How to fall in love today

Have you ever looked into the eyes of a loved one and felt completely safe, deeply connected, and totally in love? There’s a warm rush of excitement, and a timelessness to the moment. You could stay right there forever, wrapped up in adoration.

And then, more often than not, it flitters away, and you go back to your daily life.

But what if you could recreate that feeling whenever you wanted it? Wouldn’t that make life amazing? Imagine going through your day with colleagues and family members feeling uplifted by the smiles of love lighting up your face.

The first time I heard this idea, I thought it was crazy. I was taking a training course to be a counselor, and on the first day the teacher told us that we were going to walk through the room of about 150 students, stop in front of a random person, and spend a minute looking into their eyes and falling in love with them. Then we would go on to another person and fall in love with them, and so on. We did this about ten times, and by the end of it the room that had initially seemed scary with so many strange faces was filled with such love and connection that it seemed to glow.

My whole perspective changed, and I began to see these new people as humans like me, beautiful and struggling and loving and hurt and wonderful. We all related to each other with much more compassion and understanding after that.

So how did I do that, actually go around and fall in love with people at the drop of a hat? I don’t remember the teacher’s instructions now, but I do know how I’ve learned to do it.

Here are three things you can do to fall in love today, or right now.

1. Whenever you catch someone’s eye for more than a second, try to look a bit deeper. See if you can imagine that person as she was when she was a child, and feel the tenderness of her vulnerability. Look for the pure, innocent love of a young boy shining out of his heart underneath that tough exterior. Then notice if your heart softens just a bit.

2. This second tip is from Amma, the “hugging saint.” Jon and I took our girls to see her last week. She has comforted an astounding 34 million people with individual healing hugs. Amma said in her talk that though you may have a hundred different buckets of water, each one reflects the same sunshine.

If you can tap into this realization that there is the same light and love in everyone else’s heart as there is in yours, you won’t feel so separate from them, and you might start to love the part of them that is the same as you.

3. We are often quick to judge people, especially people we don’t know well. But what do we know about them, really? If you notice yourself falling into judgment, as we all do, think about this quote attributed to Plato: “Everyone you meet is fighting a battle you know nothing about. Be kind always.

What if the woman on the train across from you just lost her son, or the cashier who rang up your order was just diagnosed with cancer, or the DJ from last night’s dance struggles with chronic pain? You might find your heart feeling more compassionate as you think about them now. Maybe you feel a sense of wanting to take care of them and send them love.

So those are my three tips for falling in love today. Do you have others? If you try one of them out today, let me know how it works for you!

11 thoughts on “How to fall in love today

  1. Last week I fell in love with a colleague at work, whom I see about once a week.
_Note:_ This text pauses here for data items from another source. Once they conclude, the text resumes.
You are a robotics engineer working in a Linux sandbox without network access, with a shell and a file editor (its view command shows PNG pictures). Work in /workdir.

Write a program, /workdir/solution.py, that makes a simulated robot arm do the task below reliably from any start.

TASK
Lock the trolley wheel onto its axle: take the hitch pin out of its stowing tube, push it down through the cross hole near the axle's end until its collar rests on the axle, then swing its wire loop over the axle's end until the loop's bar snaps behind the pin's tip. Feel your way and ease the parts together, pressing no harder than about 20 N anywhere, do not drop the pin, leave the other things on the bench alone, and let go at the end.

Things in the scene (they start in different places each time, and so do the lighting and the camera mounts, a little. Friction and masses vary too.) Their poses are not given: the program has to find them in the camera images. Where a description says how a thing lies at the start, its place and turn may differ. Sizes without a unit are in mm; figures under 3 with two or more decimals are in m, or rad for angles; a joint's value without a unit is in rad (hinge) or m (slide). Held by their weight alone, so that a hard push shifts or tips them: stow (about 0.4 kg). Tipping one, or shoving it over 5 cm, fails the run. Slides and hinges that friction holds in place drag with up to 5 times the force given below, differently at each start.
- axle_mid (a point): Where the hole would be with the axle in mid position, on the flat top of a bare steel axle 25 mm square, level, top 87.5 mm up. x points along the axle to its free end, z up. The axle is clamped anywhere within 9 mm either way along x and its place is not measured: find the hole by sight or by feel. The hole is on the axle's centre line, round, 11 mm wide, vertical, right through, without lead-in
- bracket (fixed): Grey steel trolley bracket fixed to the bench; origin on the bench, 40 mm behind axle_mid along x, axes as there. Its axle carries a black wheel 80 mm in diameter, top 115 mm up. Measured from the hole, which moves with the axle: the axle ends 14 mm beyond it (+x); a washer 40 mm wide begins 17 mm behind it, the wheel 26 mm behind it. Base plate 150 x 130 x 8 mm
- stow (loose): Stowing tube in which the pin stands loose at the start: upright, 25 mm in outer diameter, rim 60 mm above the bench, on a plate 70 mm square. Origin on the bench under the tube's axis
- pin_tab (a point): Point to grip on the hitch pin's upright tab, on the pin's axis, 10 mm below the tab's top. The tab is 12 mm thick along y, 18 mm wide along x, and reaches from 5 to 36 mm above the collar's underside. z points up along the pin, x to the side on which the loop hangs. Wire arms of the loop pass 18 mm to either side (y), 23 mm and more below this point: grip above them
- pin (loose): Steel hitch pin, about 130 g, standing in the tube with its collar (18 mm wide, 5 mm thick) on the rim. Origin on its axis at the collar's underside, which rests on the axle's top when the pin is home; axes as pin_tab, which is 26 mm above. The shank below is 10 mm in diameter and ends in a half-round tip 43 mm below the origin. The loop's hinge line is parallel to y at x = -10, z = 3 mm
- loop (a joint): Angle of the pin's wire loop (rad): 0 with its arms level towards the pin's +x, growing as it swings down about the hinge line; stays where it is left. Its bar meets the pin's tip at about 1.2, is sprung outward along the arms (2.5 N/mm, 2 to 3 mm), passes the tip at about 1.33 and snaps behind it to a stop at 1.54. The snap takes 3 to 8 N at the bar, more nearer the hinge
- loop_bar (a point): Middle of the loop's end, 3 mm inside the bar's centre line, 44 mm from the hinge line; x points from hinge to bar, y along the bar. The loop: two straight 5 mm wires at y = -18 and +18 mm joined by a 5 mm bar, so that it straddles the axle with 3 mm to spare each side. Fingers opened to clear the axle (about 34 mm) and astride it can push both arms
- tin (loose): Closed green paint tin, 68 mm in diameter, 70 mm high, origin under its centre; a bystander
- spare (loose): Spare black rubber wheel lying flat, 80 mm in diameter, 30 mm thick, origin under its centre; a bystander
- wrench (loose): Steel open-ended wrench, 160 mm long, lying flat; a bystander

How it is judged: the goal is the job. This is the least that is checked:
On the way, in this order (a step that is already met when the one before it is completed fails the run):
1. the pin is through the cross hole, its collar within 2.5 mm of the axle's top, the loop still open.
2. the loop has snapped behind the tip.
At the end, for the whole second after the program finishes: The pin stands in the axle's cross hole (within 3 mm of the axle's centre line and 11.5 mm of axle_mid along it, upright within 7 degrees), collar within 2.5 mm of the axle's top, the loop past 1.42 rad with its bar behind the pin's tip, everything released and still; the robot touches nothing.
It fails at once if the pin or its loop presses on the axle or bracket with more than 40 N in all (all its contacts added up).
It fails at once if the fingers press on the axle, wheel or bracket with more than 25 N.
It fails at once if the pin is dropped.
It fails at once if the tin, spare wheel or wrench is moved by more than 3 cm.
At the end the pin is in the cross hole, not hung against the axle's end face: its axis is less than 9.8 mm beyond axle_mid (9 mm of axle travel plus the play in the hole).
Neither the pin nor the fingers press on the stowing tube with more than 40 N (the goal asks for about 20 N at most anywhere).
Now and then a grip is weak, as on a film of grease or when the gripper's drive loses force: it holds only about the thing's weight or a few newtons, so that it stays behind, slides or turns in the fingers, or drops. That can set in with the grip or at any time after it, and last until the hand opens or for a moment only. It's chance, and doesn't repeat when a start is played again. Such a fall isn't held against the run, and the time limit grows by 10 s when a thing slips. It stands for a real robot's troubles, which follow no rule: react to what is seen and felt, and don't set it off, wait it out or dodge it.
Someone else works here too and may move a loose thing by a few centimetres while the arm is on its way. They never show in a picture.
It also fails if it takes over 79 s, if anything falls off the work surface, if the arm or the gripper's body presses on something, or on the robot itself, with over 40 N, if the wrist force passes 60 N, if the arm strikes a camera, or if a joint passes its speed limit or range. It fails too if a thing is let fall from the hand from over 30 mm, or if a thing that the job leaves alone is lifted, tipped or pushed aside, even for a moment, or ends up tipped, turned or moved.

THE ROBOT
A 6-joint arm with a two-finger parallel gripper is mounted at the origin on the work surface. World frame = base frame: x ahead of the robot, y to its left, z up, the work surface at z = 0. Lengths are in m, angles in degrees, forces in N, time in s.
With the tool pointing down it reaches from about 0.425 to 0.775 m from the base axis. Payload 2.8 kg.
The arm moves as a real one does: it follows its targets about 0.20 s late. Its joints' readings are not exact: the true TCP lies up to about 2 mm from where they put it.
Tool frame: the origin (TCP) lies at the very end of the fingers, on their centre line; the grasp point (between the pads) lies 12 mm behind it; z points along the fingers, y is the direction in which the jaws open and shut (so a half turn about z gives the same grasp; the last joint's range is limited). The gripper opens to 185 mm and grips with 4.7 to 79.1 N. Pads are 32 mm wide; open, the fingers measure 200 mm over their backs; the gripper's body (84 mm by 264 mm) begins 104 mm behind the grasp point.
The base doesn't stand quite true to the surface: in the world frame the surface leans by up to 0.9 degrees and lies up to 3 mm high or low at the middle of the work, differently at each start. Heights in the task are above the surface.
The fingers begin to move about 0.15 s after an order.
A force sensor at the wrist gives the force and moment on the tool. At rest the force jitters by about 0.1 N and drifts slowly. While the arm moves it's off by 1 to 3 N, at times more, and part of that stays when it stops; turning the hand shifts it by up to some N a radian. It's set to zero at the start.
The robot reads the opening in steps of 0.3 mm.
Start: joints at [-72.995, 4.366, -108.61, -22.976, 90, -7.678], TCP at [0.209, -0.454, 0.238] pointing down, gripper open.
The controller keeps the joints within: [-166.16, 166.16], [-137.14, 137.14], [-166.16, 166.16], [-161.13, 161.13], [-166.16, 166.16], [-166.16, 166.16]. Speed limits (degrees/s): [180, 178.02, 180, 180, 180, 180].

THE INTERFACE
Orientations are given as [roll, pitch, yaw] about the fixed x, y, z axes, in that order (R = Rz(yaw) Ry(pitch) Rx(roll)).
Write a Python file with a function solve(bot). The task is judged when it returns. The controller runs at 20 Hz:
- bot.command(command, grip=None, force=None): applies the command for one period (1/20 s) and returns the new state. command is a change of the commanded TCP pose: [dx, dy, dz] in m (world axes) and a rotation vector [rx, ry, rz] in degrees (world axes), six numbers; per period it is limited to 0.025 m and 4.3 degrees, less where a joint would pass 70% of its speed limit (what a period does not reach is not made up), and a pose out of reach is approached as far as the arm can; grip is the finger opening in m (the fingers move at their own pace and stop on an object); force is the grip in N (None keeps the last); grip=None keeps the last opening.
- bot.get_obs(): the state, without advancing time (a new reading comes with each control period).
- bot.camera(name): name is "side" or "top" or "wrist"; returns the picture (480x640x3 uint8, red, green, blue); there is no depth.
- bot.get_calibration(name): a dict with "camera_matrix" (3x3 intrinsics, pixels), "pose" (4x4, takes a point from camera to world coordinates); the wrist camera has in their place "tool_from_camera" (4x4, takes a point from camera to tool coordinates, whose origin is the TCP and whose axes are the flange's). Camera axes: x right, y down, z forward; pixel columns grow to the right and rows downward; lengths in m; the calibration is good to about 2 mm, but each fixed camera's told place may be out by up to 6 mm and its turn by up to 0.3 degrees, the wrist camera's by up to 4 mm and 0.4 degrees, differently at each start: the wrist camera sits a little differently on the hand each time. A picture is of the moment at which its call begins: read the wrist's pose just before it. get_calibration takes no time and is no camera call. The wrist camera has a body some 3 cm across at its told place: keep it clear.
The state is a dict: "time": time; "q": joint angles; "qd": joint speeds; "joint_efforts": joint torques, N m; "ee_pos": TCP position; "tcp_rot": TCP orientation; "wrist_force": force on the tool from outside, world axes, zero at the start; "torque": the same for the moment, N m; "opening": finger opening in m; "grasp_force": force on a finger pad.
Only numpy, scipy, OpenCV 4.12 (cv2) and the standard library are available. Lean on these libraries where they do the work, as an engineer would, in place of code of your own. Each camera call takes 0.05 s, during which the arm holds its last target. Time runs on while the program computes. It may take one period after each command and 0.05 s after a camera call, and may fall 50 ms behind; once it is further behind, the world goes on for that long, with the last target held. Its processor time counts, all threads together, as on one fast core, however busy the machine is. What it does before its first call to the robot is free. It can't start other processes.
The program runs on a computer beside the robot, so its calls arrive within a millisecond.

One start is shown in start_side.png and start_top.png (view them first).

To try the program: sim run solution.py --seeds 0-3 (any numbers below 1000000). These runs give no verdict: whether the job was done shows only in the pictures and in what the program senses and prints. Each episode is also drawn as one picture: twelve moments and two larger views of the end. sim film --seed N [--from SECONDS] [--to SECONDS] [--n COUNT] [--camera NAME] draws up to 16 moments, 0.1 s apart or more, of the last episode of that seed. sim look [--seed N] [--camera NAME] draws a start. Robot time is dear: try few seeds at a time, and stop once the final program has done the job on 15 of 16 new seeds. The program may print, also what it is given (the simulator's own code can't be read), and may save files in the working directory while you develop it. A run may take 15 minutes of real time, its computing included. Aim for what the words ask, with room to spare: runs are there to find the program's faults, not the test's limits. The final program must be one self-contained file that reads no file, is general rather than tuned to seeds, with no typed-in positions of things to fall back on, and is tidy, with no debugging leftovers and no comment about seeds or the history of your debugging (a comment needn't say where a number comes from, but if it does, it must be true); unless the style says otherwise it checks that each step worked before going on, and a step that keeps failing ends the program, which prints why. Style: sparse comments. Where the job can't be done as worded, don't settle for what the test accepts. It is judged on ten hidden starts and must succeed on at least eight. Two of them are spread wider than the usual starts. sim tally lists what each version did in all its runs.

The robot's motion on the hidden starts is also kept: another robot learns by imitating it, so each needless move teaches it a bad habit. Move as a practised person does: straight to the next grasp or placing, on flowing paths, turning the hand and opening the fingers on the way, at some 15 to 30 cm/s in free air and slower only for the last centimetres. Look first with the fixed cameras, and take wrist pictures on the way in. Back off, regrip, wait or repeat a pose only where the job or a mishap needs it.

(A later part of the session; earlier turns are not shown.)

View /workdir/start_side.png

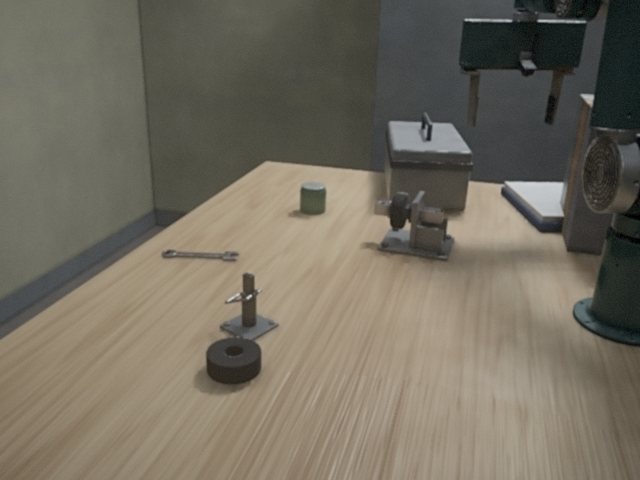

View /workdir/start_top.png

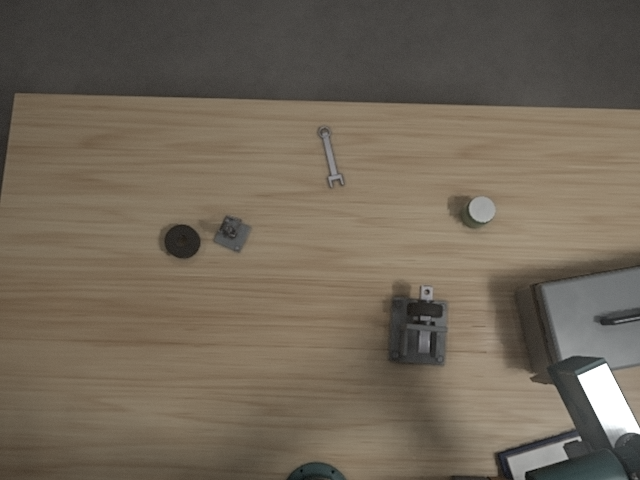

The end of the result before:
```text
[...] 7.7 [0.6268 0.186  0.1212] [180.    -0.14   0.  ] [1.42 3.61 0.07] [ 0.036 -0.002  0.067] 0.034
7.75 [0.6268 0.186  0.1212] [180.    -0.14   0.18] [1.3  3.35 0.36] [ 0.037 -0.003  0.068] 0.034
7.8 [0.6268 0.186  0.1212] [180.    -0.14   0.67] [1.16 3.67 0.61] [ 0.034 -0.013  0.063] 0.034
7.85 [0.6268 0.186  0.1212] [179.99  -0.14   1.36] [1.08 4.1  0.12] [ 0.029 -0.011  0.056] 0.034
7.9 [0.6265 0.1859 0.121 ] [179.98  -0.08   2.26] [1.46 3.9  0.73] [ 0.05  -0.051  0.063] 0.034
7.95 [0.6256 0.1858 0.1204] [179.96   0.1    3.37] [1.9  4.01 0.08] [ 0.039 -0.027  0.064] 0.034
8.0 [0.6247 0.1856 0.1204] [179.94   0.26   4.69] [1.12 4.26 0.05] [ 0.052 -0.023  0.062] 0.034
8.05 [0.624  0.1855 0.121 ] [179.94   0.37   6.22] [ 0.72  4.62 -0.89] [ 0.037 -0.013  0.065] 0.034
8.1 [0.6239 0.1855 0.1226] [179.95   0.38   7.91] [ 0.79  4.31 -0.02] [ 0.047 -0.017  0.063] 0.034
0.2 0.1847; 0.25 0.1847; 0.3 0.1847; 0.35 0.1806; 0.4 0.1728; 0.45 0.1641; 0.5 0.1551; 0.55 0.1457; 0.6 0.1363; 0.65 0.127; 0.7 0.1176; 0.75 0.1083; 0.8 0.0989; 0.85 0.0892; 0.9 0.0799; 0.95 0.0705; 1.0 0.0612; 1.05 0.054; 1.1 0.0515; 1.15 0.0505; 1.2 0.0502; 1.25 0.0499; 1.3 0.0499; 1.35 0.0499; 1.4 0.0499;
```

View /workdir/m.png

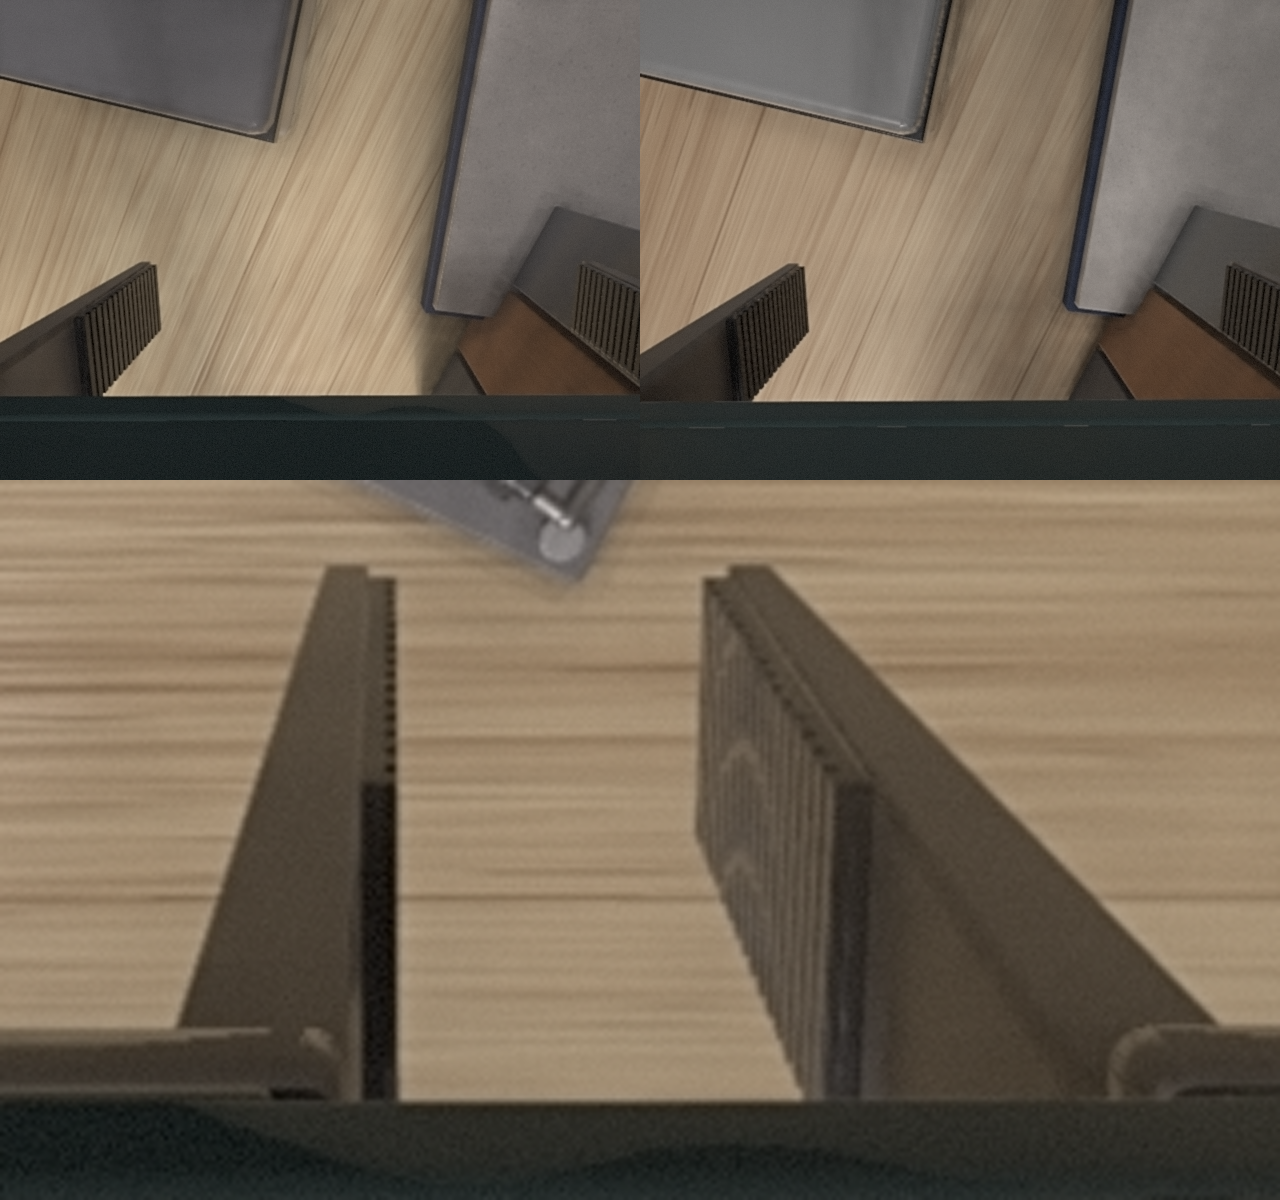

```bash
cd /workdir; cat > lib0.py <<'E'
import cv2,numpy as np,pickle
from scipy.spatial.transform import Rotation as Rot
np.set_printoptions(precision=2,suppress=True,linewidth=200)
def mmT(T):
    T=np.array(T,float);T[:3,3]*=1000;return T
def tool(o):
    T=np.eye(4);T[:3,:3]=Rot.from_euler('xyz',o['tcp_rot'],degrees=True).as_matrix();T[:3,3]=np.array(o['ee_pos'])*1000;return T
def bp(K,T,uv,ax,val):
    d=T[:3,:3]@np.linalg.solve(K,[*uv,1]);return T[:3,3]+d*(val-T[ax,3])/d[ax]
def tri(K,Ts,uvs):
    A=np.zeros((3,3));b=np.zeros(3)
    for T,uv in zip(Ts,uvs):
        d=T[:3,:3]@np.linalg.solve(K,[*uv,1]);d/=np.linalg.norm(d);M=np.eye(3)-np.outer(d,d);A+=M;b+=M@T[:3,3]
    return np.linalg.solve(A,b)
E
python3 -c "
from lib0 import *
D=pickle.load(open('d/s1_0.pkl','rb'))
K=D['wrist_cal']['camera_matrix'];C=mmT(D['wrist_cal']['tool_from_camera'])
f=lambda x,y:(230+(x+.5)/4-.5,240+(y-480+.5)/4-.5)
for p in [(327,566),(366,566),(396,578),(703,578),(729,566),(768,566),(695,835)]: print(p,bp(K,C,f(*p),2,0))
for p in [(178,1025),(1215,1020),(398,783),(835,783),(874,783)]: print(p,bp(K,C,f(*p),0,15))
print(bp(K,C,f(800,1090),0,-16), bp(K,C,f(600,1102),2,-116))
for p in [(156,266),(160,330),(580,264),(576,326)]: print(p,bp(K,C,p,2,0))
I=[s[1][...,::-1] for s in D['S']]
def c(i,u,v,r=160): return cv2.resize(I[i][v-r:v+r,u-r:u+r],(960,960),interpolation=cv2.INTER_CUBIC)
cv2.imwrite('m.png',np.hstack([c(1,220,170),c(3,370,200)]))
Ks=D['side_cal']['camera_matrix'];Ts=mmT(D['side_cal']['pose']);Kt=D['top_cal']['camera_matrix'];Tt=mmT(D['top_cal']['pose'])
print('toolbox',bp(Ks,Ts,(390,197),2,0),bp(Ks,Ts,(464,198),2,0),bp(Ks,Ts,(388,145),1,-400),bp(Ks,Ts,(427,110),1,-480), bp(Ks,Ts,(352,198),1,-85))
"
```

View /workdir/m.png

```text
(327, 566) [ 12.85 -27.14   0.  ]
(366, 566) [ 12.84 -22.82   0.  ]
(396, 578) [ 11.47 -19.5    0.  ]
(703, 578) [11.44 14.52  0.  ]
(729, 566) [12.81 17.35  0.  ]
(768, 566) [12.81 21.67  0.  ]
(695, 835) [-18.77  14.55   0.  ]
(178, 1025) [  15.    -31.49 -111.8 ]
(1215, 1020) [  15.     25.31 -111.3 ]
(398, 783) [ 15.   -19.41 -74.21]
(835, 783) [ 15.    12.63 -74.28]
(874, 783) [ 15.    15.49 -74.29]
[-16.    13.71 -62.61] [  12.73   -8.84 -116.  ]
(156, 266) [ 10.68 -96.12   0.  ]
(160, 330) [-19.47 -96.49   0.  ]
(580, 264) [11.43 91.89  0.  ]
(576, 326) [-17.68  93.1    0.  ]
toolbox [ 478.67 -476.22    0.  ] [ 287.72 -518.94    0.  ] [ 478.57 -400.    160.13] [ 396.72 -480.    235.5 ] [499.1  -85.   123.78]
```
I first met her twenty-five years ago, and she posted an old picture of herself when young. I was confirmed in my memory of her as being very pretty. I’ve also (today) fallen in love with our cleaning lady. I looked into her eyes twice, and melted! Now I realise I must make more eye contact with my wife and try to remember her when I first met her as a young and vulnerable girl, twenty-five years ago. The return of ‘tenderness’ – I guess that’s what I’m looking for, not passion so much. Thanks again, Jon.

    1. Sounds like you’ve been busy in the love department Andrew. Today’s post is actually the work of Alex, who knows more about love than I ever will! She’ll be delighted to know about your connections, I’m sure. Lovely stories!

  2. My husband always says that you should never judge someone without having walked a mile in their moccasins. We cannot experience another’s most formative years; we cannot enter into their most conflicted relationships; we cannot see through their eyes.
    I used to be very scathing of people who allowed themselves to become morbidly overweight; then my therapist gently pointed out to me that I had no idea of what caused them to eat to excess and that those people deserved my compassion, not my judgement.
    I loved your Plato quote. When you love someone you accept them; you don’t judge them. Let’s bring on the love.

    1. Exactly, Mary, very well said! Love leads to acceptance, both of ourselves and others, and acceptance leads to a more peaceful and compassionate world. Let’s all fall in love!

  3. its a good idea but hard to implement with some people. there are certain people in my work who just will not make any effort at all with you, no matter how many times i say hello in the mornings or acknowledge them , you get nothing more than a grunt back. they would never think of sticking up a conversation.
    i try always to be the better person and continue to be polite to them even when its not reciprocated. sometimes though you just want to ignore them, but then i usually feel bad i have.

    1. Yes, great point! The other person may well not reciprocate the emotion, but feeling love and compassion in your heart even for that person who is having a grumpy day (or year) can help both you and them have a bit of a better day. And chances are, they will feel your warmth even if they don’t acknowledge it. Thank you so much for bringing this up! 🙂

  4. Alex, I shared your post with some friends of mine and decided to spread these words with my whole community as they are just beautiful!